Tuesday, February 18, 2020

Distillers Dried Grains (DDGS) importance is increasing, Port of Milwaukee

Korey Garceau posted
Le Bellot moored at the City Heavy Lift Dock at Port Milwaukee this afternoon. This was her last visit of the season, and she will soon be departing on her outbound trip from the Great Lakes. 10/9/23
Steve Horton: The best place Milwaukee could find to dock a cruise ship was next to the sewage treatment plant??
Korey Garceau: Steve Horton This vessel usually calls on the Pier Wisconsin dock. This is the only inner harbor facility that can accommodate the necessary shoreside services.
[I'd like the scenery here, but I don't think most passengers would like it. I hope the water reclamation plant doesn't smell.]

The ethanol fuel industry was evidently built on a federal regulation requiring that ethanol be added to gasoline. As the Trump administration is relaxing that regulation, the price of ethanol is going down. A new plant based on a new technology to convert cellulosic waste (e.g. corn stalks) has already shut down.  Traditionally, distiller grains were a waste byproduct of producing ethanol. It is basically those part of the corn kernel that the yeast could not eat. That is, it is the corn kernel without the sugars. DDGS are high in protein so the ethanol plants would dry them and sell them to help make animal feed. In fact, some plants ship the waste while it is still wet because they can quickly get it to a feedlot.

DDGS has become valuable enough that Green Plains Inc plans to spend $400m to convert its 13 plants to make high-protein animal feeds and marketing the ethanol as the waste product. Another driving economic factor is that "global demand for meat is surging as the deadly African swine fever culls herds in China, Southeast Asia and parts of Europe." Normal DDGS is 30% protein. Green Plains plans to enhance their plants to use enzymes and microbial technologies developed by Novozymes A/S to boost the protein to 50-60%. Even at just 50%, it has more protein than soymeal, which sells for about double the price of DDGS. The initial market is expected to be fish farms and pet food companies. [reuters]

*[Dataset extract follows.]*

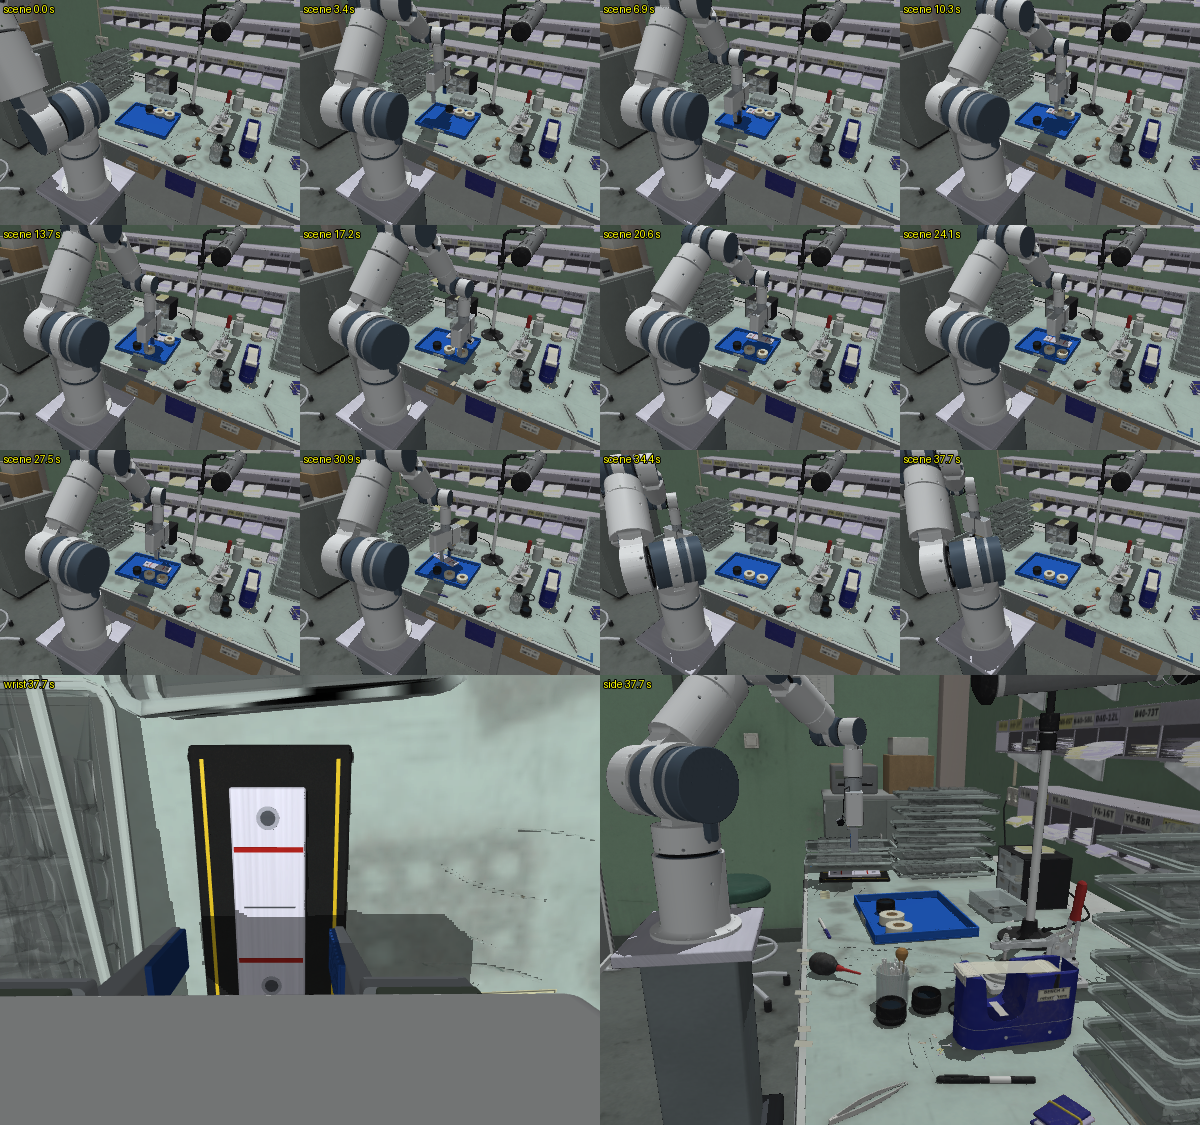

In addition to shipping meat to foreign countries, some ethanol plants plan to export DDGS. The Port of Milwaukee is spending $31m to build an agriculture products export facility on the west side of Jones Island. $16m is federal money granted by the U.S. Department of Transportation. DDGS is explicitly mentioned as one of the products to be exported in Seawaymax ships. [jsonline]
PortMilwaukee
I'm saving a current view of Jones Island so that later I can compare to a new view that shows the new facility.
The DeLong Co., Inc. intends to lease a parcel of property at Port Milwaukee's Jones Island facility. As a PIDP grantee, Port Milwaukee will develop an agricultural commodity transload facility for bulk shipments in Milwaukee's inner harbor. This facility is expected to be the first on the Great Lakes - St. Lawrence Seaway (GLSLS) system specifically for the transload and export of Dry Distillers Grain with Solubles (DDGs). Supplemental service is also envisioned for the export of soybeans, corn and grain via deep-draft, Seawaymax vessels. [PortMilwaukee-AgExport]

DesignPlans

WISN (source)
Less than a month after Port Milwaukee sustained flood damage, it's getting $31 million for new improvements.
The U.S. Army Corps of Engineers said Lake Michigan was at the highest it has ever been in the month of January.
More than $15 million of the funding was awarded by the U.S. Department of Transportation's $280 million infrastructure plan.